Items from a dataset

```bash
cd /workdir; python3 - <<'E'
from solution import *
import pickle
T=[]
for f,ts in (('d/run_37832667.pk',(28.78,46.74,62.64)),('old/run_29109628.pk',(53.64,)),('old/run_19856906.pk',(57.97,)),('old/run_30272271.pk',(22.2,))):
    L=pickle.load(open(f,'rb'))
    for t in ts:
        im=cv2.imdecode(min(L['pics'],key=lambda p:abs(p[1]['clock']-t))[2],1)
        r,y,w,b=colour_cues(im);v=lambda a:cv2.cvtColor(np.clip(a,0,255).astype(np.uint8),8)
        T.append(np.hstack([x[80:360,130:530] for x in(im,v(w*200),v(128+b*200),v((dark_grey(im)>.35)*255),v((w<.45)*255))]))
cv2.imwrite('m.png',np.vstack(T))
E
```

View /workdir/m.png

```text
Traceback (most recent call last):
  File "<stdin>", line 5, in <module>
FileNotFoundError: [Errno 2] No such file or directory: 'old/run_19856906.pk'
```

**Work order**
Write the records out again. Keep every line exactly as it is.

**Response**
```bash
cd /workdir; python3 - <<'E'
from solution import *
import pickle
T=[]
for f,ts in (('d/run_37832667.pk',(28.78,46.74,62.64)),('old/run_29109628.pk',(53.64,)),('old/run_19856906.pk',(57.97,)),('old/run_30272271.pk',(22.2,))):
    L=pickle.load(open(f,'rb'))
    for t in ts:
        im=cv2.imdecode(min(L['pics'],key=lambda p:abs(p[1]['clock']-t))[2],1)
        r,y,w,b=colour_cues(im);v=lambda a:cv2.cvtColor(np.clip(a,0,255).astype(np.uint8),8)
        T.append(np.hstack([x[80:360,130:530] for x in(im,v(w*200),v(128+b*200),v((dark_grey(im)>.35)*255),v((w<.45)*255))]))
cv2.imwrite('m.png',np.vstack(T))
E
```

View /workdir/m.png

```text
Traceback (most recent call last):
  File "<stdin>", line 5, in <module>
FileNotFoundError: [Errno 2] No such file or directory: 'old/run_19856906.pk'
```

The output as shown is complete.